Neuwahl : Kampfansage an Schröders Reformen

Das neue Linksbündnis wird nach den Worten von WASG-Spitzenkandidat Oskar Lafontaine der Reform-Agenda 2010 von Bundeskanzler Gerhard Schröder den Kampf ansagen. Sie sei eine Politik des Sozialabbaus und "nichts anderes als eine Umverteilung von unten nach oben", sagte Lafontaine am Montag bei einer gemeinsamen Pressekonferenz mit PDS-Chef Lothar Bisky in Berlin.

Berlin - Sie sei eine Politik des Sozialabbaus und «nichts anderes als eine Umverteilung von unten nach oben», sagte Lafontaine am Montag bei einer gemeinsamen Pressekonferenz mit PDS-Chef Lothar Bisky in Berlin. «Fakt ist: Noch nie hat eine Partei in Deutschland noch vor ihrer offiziellen Entstehung so viel Hoffnung auf sich vereint», sagte Bisky. Beide kündigten an, auch die Kultur künftig mehr zu fördern. Als PDS-Spitzenkandidat in Sachsen stellten sie den «Tatort»- Schauspieler Peter Sodann vor.

Im Bundestag sei keine Partei mehr vertreten, die Politik für Arbeitnehmer, Arbeitslose und Rentner mache, kritisierte Lafontaine. Das Linksbündnis aus PDS und Wahlalternative Arbeit und Soziale Gerechtigkeit (WASG) sei im Parlament nötig, um die Interessen von Millionen von Wählern zu vertreten.

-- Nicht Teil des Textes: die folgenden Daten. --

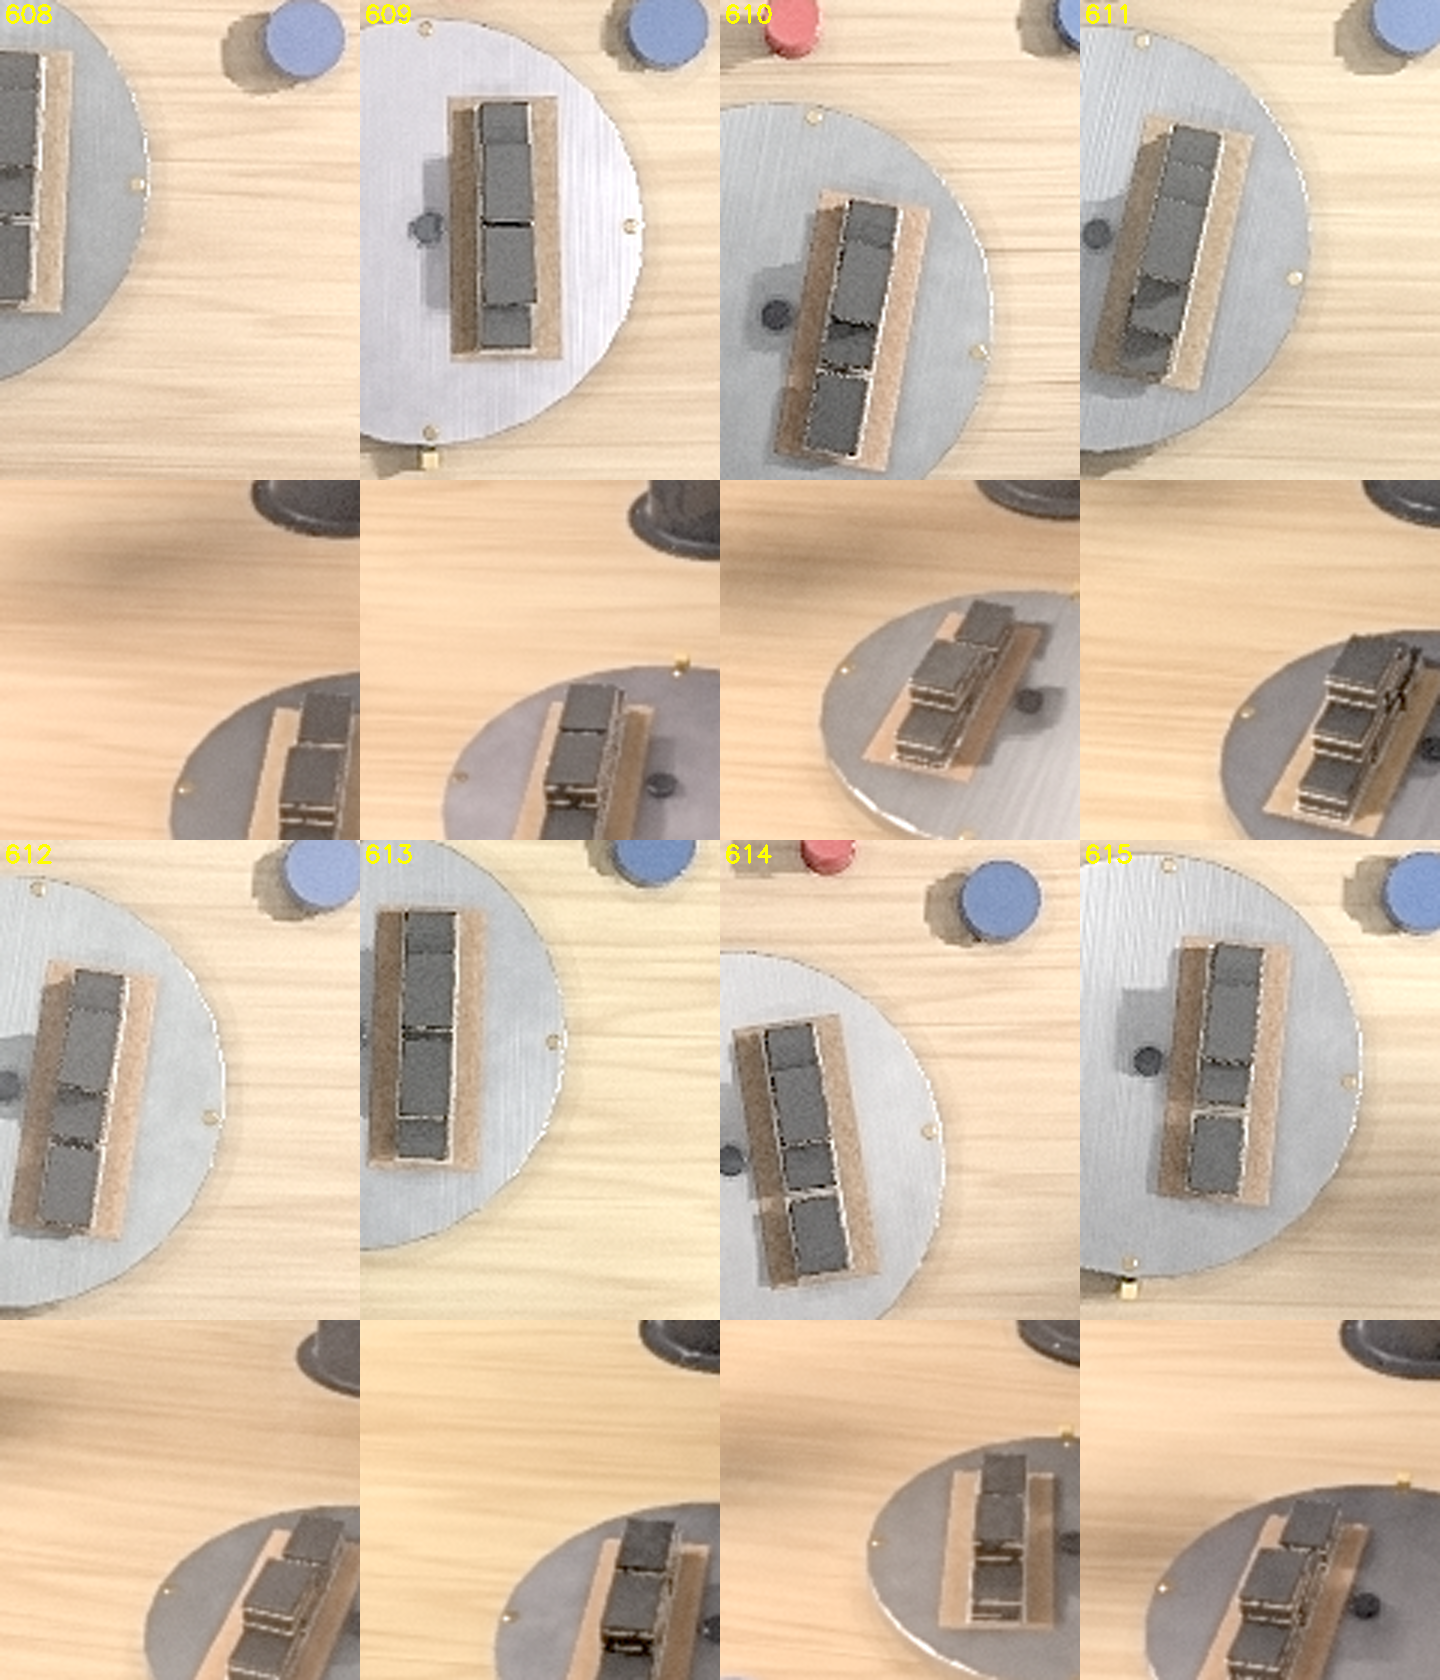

Schon jetzt habe das Linksbündnis die Politik in Deutschland verändert, weil SPD und Grüne in ihren wahlprogrammatischen Aussagen nach links gerutscht seien, sagte der frühere SPD-Bundesvorsitzende. Mit dem Wahlprogramm der PDS habe er keine Schwierigkeiten: «Ich kann es in jedem Satz unterschreiben.» Es gebe auch keine Unterschiede zum Programm der WASG. Die WASG hatte bei einem Parteitag am Sonntag den Weg für den gemeinsamen Wahlauftritt mit der PDS frei gemacht.

Bisky sagte, er wisse um die Kritik in seiner Partei an dem Zusammenschluss mit der WASG. Dennoch sei er optimistisch, «dass die PDS am 17. Juli auf dem Parteitag mit der Umbenennung in "Die Linkspartei" das Signal zur neuen Linken aufnehmen wird.» Trotz mancher Kritik auch an Lafontaine dürfe die Partei nicht zögern, «die Kräfte der Linken zu bündeln».

Der PDS-Vorsitzende verteidigte Lafontaine gegen Kritik an seiner «Fremdarbeiter»-Äußerung. «Ihm Fremdenfeindlichkeit vorzuwerfen, halte ich für eine infame Unterstellung.» Er selbst verwende diesen Begriff allerdings nicht. Er müsse aber Lafontaine nicht laufend einen «chemischen Filter von der PDS» vorlegen.

Lafontaine wies die Kritik erneut zurück. Der Begriff «Fremdarbeiter» sei auch auf der Internet-Seite der SPD zu lesen gewesen. Zudem habe ihm bisher niemand nachgewiesen, dass der Ausdruck dem Vokabular der Nationalsozialisten entstamme. Auf die Frage, ob er künftig auf das Wort verzichte, sagte Lafontaine nur: «Ich werde zukünftig darauf achten, dass keine Missverständnisse entstehen.»

Bisky betonte: «Wir werden uns in Deutschland dafür einsetzen, dass Kultur nicht zum fünften Rad am Wagen, sondern zu einem gesellschaftlichen Lebensmittel wird.» Dafür sei die Kandidatur Sodanns ein Zeichen. «Sodann ist der ideale Mann, um dem Parlament den Spiegel vorzuhalten.»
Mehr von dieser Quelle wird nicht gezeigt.